Baby Driver (2017)


Freshly minted, super-duper fun, uber cool, confident, thrilling, propulsive, exhilarating, inspired, geeky glee inducing… these are just some adjectives I would  bandy around Baby Driver and it is definitely deserving of even more. This is pop-culture filmmaking at its best.

Baby (Ansel Elgort) is a young and partially hearing impaired getaway driver who can make any wild move while in motion with the right music track playing. It’s a critical talent he needs to use to survive his indentured servitude to the crime boss, Doc (Kevin Spacey), who values his role in his meticulously planned robberies. However, just when Baby thinks he is finally free and clear to have his own life with his new girlfriend, Debora (Lily James), Doc coerces him back for another job. Now saddled with a crew of thugs too violently unstable to keep to Doc’s plans, Baby finds himself and everything he cares for in terrible danger. To survive and escape the coming maelstrom, it will take all of Baby’s skill, wits and daring, but even on the best track, can he make it when life is forcing him to face the music?

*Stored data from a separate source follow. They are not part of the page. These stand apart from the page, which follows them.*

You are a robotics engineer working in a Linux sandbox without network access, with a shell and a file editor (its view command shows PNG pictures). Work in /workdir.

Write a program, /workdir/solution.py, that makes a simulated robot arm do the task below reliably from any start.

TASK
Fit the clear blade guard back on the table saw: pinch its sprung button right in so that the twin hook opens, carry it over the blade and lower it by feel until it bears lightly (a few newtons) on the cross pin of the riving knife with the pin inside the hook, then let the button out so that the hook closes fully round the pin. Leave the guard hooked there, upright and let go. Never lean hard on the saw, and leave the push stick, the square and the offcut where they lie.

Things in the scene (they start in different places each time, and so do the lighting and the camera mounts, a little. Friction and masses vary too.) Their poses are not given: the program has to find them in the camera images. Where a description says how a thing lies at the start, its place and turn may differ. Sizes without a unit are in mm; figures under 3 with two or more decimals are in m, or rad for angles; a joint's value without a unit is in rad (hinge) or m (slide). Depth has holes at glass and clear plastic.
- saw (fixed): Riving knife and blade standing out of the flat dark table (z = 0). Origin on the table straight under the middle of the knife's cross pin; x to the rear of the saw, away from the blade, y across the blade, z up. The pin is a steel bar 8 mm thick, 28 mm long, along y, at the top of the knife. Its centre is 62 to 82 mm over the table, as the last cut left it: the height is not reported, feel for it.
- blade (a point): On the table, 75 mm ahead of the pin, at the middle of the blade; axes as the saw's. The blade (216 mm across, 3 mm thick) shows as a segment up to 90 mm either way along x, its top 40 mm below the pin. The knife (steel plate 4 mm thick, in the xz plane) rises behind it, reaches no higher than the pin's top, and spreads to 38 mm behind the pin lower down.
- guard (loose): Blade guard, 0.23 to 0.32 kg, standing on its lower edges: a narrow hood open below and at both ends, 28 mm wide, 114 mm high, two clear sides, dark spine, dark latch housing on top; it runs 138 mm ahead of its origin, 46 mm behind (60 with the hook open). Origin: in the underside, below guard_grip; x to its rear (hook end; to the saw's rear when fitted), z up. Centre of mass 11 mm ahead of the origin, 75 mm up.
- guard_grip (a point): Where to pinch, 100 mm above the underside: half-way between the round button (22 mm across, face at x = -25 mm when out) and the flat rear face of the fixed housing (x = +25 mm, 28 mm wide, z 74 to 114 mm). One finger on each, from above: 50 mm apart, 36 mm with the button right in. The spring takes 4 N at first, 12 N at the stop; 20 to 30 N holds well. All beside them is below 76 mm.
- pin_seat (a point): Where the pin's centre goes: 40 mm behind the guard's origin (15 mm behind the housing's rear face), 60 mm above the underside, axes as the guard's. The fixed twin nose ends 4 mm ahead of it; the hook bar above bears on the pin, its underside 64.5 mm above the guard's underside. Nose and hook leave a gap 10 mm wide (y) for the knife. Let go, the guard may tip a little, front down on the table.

I once read that there are seven basic plots for telling any story in movies. Nowadays, hardly anyone tries to do anything remotely original anymore. “Better tell the same story and mixed it up with CGI” feels almost like a template. I can count on the fingers of one hand, movies that dare to push the envelope this year (Get Out, Bad Genius, Dunkirk) In that respect, Baby Driver isn’t original in its story – how many times have you seen a story about a nice guy who thinks he is out, but he is pull back in for one last score and it all goes to shite? It is in its execution and style that it hits the sweet spot.

Edgar Wright shot the action to the rhythm of music, not the other way around. Everything about Baby Driver and Baby is about the rhythm and the beat. Bullets exploding from gun barrels to the beat and car drifting to the tempo. The whole thing feels like a magic carpet ride to geek innercity. I love how Baby’s character is established gradually – we see his uncanny ability in weaving in and out of traffic like a bat out of hell, always a few steps ahead of the police cruisers. We see how he has different iPods with carefully curated playlists for any occasion and mood (Apple, please bring back the Classic 😬). In Baby’s world, music exists in every frame, so much so that his world turns to shite when the music is gone or when he can’t find the right tune.

Ansel Elgort brought the winsome character to life. From the very first scene, he is the propulsive beat of the whole movie. This is a career-defining and star-making role, and he nailed it. However, the movie doesn’t rest on his shoulders alone and the supporting cast is a match made in heaven. We have the “Man with the Plan” Doc (Kevin Spacey), Buddy (Jon Hamm), Darling (Eiza González), Griff (Jon Bernthal) and Bats (Jamie Foxx). Just let their monikers roll off your tongue. Aren’t they cool? The characters have disparate personalities and each of them brings their own distinctive spin on their roles. These are not cannon fodder or plot movers, each of them menacingly memorable in their own way.

In the heart of it all, is a romantic interest played by Lily James. The meet cute is scored to, you guess right, music. We hear the music first before we see the face. By the time the scene hits, you would be so into Baby you know he has now something to look forward to without the movie telling you in boring expositional passages. Their chemistry is palpable and sincere. You want them to get in a don’t-know-what car and head west into don’t-know-where.

Where Baby Driver sort of gone off track for me is in the final reel where characters take somewhat jarring detours and a coda that feels too convenient, but I am not dissing this one little bit. I saw the whole movie with a wide geeky grin on my face, and the first hour is one amazing tour de force. The gears and mechanics at work are calibrated for maximum impact and the car chases are shot with such verve. IMHO this one left any movie in the Fast and Furious franchise in its wake and it is up there together with Bullitt, The French Connection and Ronin.